Korea University: A Korean research team has developed a sensor that can effectively detect one-dimensional nanotoxicity. By applying the concept of micro-cantilever resonance to the sensors to detect zinc oxide nanowires (ZnO NWs), which are nanotoxic, the team succeeded in providing the world’s first example of detection of one-dimensional nanotoxicity. The success of this endeavor is expected to contribute to further research of nanotoxicity detection.
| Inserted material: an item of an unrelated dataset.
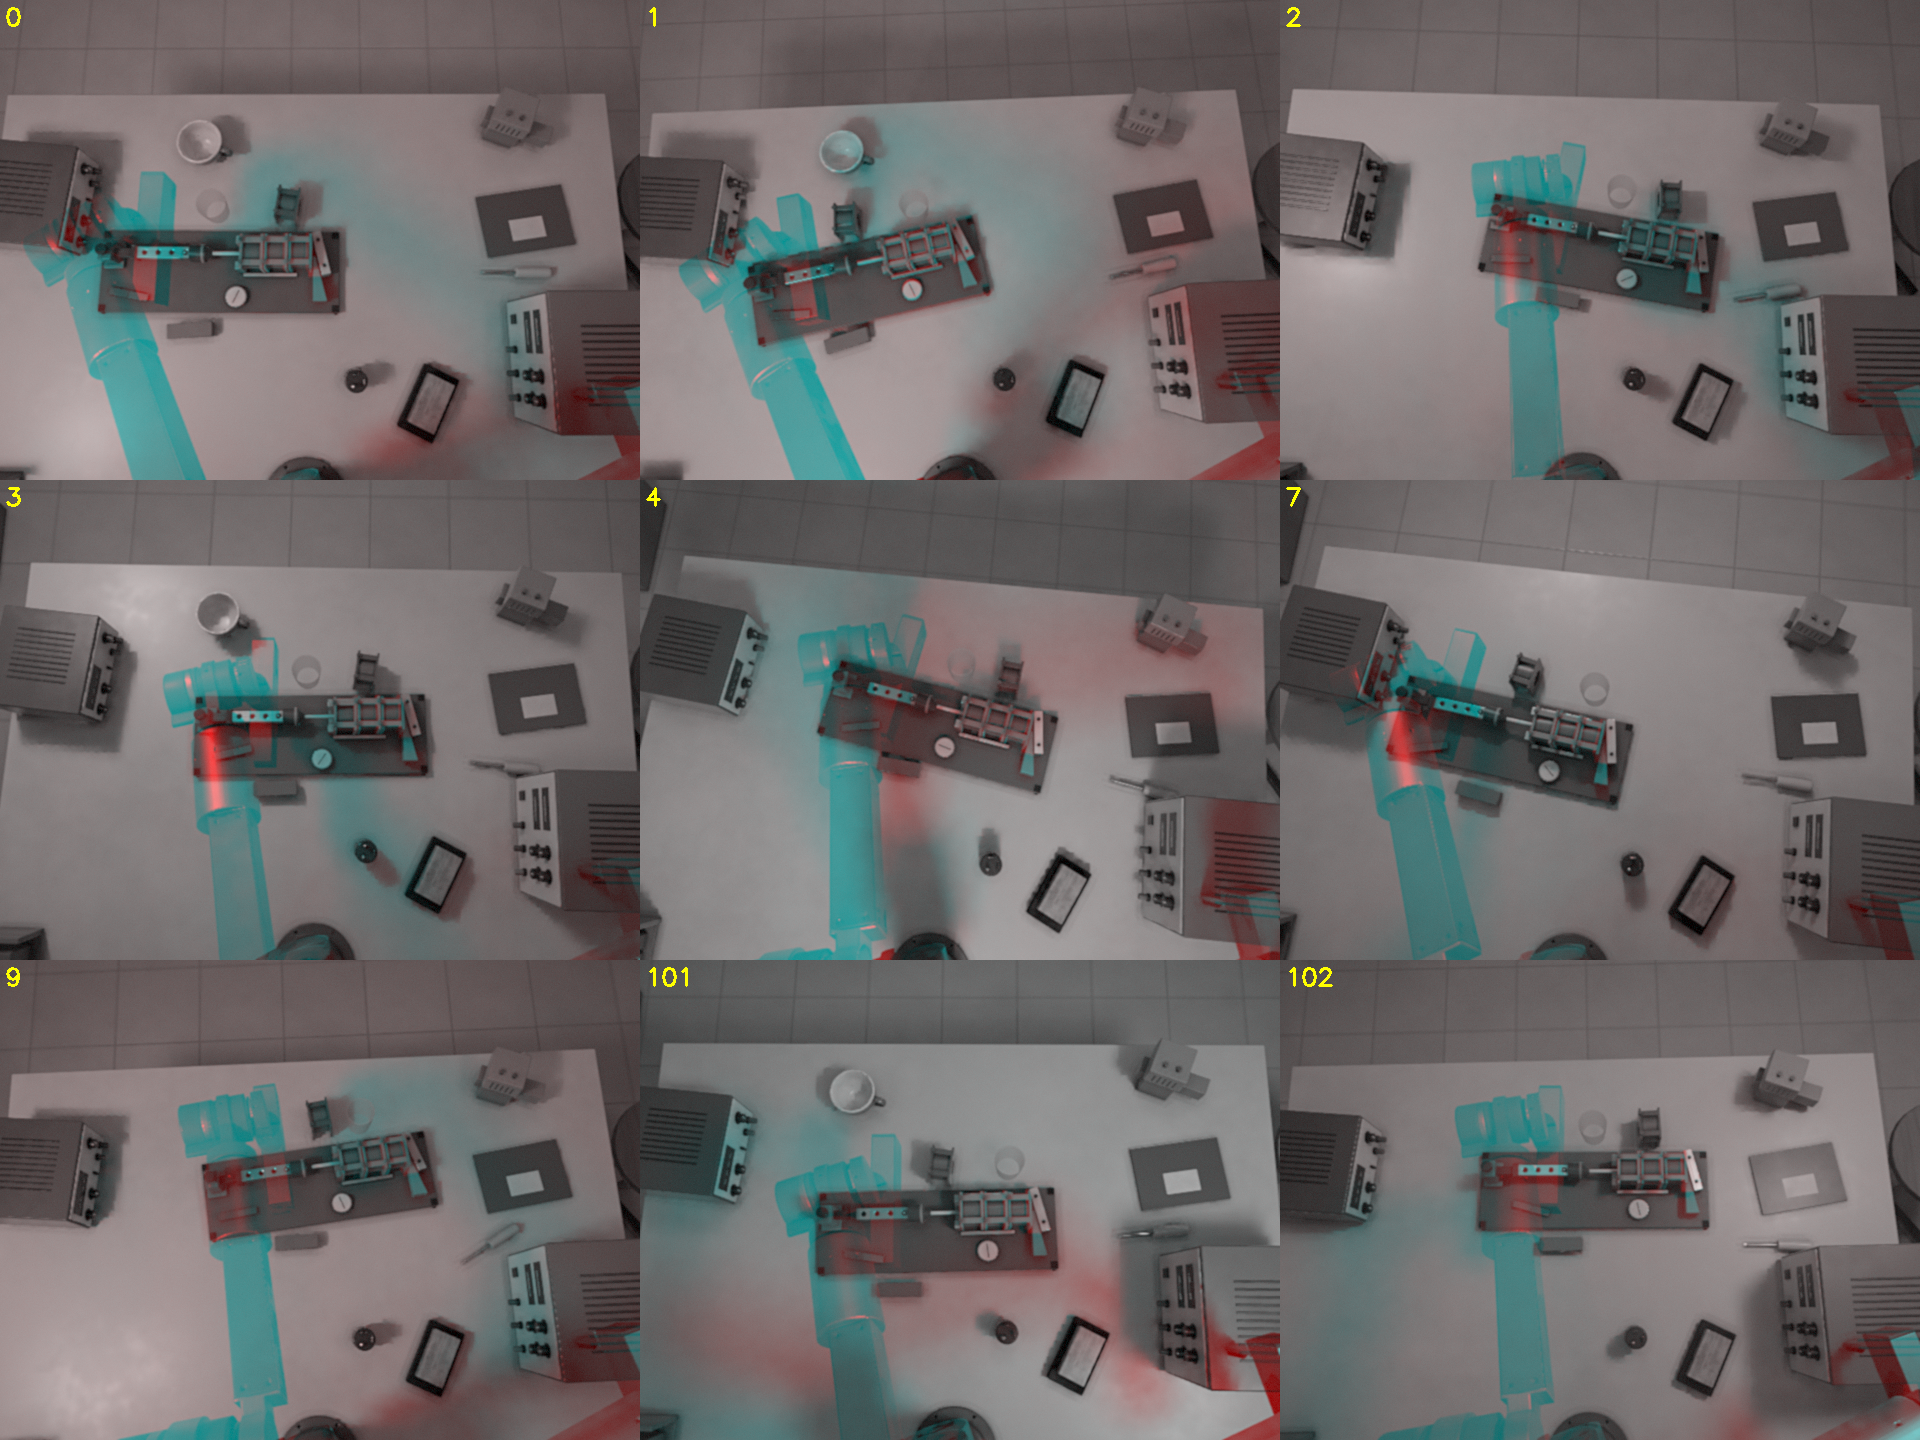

* Micro-cantilever Resonance Sensor: A cantilever as small as a micrometer (10??m) in length. A common example of cantilever is a diving board. The application of a resonance frequency to the cantilever leads to a resonance phenomenon. Resonance frequency, a frequency naturally occurring in all objects, is linked to mass and spring constant. The occurrence of the resonance frequency depends on the changes of mass on the surface of the sensor.
The joint research of professor Sungsoo Na (corresponding author) and Ph.D student Juneseok You (first author) from KU’s School of Mechanical Engineering, and professor Jinsung Park (corresponding author) from the Department of Control and Instrumentation Engineering in KU’s College of Science and Technology was carried out under the support of the Ministry of Science, ICT and Future Planning and the National Research Foundation of Korea. The study was published online on January 19th in Biosensors and Bioelectronics, a renowned international scientific journal.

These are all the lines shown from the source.